April 4, 2023 | Trelawny, Jamaica | Libna Stevens, Inter-American Division News
With thousands of pathfinders settling into camp life in Trelawny, Jamaica, before Inter-America’s 5th Pathfinder Camporee officially starts, many are on a mission to accomplish something.
Self-declared extrovert Daktari Doman, 15, from Kingston, Jamaica, has no time to lose. He represents more than 5,200 from Jamaica who registered for the camporee. For two days he has been making the rounds at camp with several goals. “I want to meet one person from each of the countries represented here,” he says. For that he’s been practicing his Spanish and sharpening his French. He has a lot to cover, he says. His eyes widened when he’s told there are 51 countries represented at camp. He identifies perfectly with his club’s name “Astronauts Pathfinders.”
Daktari is soaking in every encounter like he’s in slow motion in outer space. He’s on a mission to add to his collection of pins from different countries. He has a bag full of different souvenirs such as baseball caps and wrist bands he is trading for pins, he says.
Daktari has no time to lose as he approaches a someone from the North Mexican Union camp and strikes up a conversation in Spanish. He wants to trade his cap for some pins. He negotiates a deal – his hat for four pins. Daktari and his friend Kijani Evering move on and ask anyone they encounter what they can trade in for a wrist band that says Jamaica. “This is not overwhelming for me at all, I love meeting people and because it’s a fun experience for me,” says Daktari.
This week will see Daktari dive into several honors he wants to have under his belt: cultural diversity, semaphore, respiratory, felt craft and others, he says. “I’m not that great at sports, but my focus will be on drills and marches,” says Daktari. Fancy drill is what he’s all about. It’s not basic drill, but Fancy drill, where you move with the rhythm of the drums, marching with choreographed turns and slight swings in each step in a synchronized way, he explains. Before you know it, he’s off to meet another person.
Magdalina Dorlis, 15, of St. Maarten, has her specific interests during her Pathfinder experience. She wants to make as many friends as possible. It’s about learning different perspectives from other Pathfinders outside the string of islands she’s surrounded by back home. “I like listening to sermons, watching some online and learning how to be an effective speaker,” says Magdalina, who has been preaching from the pulpit since she was an Explorer at her club. She has participated in speech competitions and recently won an event in which she competed against other district winners from the public sector. Her winning speech was about the end of times and how society is seeing wrong doings as right, and right things are bad, she says.

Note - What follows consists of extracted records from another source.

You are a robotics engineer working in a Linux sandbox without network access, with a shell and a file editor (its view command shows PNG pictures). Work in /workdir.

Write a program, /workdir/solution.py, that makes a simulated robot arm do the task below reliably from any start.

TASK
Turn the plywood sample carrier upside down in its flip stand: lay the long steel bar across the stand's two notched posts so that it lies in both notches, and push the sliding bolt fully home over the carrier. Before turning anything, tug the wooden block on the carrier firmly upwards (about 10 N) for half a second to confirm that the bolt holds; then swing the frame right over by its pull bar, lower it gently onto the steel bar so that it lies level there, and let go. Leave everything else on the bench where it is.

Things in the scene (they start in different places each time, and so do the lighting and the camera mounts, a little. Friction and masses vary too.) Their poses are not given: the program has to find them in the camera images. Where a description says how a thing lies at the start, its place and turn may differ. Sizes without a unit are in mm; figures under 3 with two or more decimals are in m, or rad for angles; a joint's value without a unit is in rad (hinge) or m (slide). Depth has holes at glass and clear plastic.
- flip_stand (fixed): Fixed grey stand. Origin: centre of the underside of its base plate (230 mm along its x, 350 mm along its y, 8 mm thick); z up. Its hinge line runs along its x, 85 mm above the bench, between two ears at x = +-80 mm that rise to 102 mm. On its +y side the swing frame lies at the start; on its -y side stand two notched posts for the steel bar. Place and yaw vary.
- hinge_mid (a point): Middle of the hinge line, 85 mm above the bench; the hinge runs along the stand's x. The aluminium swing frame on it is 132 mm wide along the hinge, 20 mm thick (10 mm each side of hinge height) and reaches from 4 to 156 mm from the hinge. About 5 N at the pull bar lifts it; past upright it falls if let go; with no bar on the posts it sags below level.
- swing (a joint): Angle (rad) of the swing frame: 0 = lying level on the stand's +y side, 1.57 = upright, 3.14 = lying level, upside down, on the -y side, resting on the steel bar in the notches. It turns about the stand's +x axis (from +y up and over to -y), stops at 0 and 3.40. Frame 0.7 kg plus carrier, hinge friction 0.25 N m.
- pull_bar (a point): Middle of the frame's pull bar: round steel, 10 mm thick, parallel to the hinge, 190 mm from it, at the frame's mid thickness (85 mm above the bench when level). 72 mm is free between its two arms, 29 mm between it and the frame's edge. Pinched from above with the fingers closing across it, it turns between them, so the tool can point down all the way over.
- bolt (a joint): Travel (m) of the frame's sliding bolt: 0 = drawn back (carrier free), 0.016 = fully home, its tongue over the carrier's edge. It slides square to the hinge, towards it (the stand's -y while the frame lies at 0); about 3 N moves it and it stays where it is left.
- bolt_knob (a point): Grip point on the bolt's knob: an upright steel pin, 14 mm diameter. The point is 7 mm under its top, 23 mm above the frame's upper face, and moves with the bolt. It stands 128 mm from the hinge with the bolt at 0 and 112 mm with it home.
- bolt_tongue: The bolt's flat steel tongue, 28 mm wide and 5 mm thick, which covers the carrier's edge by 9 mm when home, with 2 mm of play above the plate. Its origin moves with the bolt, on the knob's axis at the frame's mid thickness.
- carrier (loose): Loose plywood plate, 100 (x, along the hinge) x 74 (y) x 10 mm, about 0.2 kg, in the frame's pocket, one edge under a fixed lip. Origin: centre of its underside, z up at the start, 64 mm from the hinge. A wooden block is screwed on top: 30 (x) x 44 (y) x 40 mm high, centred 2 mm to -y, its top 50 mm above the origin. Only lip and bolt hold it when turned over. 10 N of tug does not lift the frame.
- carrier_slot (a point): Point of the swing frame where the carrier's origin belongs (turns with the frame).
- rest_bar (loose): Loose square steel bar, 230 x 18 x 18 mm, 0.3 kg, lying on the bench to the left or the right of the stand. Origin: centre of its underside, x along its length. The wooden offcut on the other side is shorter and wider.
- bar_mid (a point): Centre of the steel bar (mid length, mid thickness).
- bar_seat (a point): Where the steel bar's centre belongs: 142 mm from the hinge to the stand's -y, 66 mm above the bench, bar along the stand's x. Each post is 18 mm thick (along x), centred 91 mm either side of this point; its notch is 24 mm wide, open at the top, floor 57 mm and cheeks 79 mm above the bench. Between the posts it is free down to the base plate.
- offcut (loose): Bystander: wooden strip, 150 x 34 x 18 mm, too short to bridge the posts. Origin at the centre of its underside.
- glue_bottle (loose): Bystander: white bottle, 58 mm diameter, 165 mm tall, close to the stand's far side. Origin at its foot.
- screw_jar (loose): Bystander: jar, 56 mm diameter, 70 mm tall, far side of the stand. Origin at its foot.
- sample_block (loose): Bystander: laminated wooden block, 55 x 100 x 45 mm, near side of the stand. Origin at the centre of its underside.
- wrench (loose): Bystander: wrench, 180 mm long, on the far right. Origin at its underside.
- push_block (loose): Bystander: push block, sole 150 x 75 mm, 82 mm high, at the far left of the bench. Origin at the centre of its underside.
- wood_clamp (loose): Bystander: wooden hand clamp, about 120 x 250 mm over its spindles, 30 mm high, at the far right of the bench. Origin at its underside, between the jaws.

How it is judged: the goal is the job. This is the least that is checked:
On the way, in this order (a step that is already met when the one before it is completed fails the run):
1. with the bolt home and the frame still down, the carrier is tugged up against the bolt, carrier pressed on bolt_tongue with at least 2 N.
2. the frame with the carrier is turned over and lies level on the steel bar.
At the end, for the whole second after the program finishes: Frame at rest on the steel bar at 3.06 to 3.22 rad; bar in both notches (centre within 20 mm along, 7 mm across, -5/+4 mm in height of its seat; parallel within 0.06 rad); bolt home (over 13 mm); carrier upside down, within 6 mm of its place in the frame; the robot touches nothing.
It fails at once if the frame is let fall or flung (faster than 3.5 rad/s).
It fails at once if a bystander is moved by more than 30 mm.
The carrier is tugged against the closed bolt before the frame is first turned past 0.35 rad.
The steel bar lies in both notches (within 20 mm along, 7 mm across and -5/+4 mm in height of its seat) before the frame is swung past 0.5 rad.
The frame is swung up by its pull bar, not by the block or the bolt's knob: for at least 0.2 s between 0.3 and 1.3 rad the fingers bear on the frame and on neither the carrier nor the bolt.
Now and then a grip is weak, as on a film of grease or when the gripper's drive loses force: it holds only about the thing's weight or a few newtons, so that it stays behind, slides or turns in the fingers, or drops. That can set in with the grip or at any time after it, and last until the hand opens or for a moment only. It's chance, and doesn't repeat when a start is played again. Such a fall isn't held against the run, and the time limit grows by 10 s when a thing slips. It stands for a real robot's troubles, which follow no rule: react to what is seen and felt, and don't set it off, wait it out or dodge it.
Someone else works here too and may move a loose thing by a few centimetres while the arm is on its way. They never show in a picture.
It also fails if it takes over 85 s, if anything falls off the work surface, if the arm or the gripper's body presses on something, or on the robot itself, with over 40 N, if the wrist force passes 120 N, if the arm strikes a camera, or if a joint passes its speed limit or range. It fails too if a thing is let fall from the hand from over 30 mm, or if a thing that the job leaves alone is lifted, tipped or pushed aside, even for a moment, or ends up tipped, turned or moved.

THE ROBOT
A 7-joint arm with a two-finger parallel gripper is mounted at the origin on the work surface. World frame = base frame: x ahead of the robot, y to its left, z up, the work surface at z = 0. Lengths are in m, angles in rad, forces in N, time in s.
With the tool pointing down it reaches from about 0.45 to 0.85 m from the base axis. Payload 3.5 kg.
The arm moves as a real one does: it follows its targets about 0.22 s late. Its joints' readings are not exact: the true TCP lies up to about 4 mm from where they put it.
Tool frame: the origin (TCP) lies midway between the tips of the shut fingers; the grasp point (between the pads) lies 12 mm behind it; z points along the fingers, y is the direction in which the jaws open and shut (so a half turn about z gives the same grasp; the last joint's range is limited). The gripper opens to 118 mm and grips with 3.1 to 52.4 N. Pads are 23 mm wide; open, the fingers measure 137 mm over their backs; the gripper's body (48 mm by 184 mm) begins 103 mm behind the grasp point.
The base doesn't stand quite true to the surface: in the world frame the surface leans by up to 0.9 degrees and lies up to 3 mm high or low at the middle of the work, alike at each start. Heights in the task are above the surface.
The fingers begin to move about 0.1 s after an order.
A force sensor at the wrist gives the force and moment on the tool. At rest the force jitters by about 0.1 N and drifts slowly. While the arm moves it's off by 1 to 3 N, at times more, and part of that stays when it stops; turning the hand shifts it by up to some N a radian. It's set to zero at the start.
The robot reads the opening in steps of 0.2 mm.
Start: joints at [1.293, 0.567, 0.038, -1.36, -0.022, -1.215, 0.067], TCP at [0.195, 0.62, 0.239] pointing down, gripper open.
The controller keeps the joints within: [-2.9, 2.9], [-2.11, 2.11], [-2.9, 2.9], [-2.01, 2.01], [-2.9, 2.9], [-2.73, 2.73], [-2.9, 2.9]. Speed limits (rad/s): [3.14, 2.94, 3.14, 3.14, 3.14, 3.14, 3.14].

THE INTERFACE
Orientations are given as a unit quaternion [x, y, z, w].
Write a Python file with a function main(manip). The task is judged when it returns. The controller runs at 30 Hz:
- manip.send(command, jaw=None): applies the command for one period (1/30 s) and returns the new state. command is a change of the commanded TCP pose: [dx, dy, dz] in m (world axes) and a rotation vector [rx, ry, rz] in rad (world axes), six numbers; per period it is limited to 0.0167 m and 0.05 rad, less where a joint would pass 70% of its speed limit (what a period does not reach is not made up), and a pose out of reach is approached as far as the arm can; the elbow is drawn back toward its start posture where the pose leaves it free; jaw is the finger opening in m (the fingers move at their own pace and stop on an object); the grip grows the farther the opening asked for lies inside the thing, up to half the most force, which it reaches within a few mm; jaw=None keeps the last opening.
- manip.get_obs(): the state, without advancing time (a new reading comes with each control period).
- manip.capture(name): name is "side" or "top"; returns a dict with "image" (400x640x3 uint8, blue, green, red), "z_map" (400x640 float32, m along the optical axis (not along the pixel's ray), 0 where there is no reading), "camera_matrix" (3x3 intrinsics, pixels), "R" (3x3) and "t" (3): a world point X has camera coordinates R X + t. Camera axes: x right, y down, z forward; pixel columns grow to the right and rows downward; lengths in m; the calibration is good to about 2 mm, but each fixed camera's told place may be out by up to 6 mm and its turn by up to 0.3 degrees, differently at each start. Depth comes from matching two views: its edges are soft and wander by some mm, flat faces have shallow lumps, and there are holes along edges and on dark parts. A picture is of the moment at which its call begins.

Magdalina is looking forward to soaking in every spiritual message the camporee event will bring, she says. She is among a delegation of 400 in the North Caribbean conference, part of the 1,200-member delegation from the Caribbean Union. She, along with her fellow campers, have learned for the first time how to set up a tent. She wants to continue learning survival skills. “Everything feels so good here,” says Magdalena. “I feel a sense of belonging and I know I would not have as many friends, and learn so much about Jesus if I wasn’t part of my [pathfinder] club.”
The sense of belonging is very comforting to Shekhinah Mathias, 15, who is from Guadeloupe. She and 89 fellow pathfinders in her delegation of 156 are feeling right at home playing games together, doing some honors and just relaxing around camp. She has been part of the different clubs at church since she was very young. It’s been nothing but fun and building a closer relationship with her friends and meeting new ones, she says. Most of her friends are classmates as well as pathfinders from her club back home.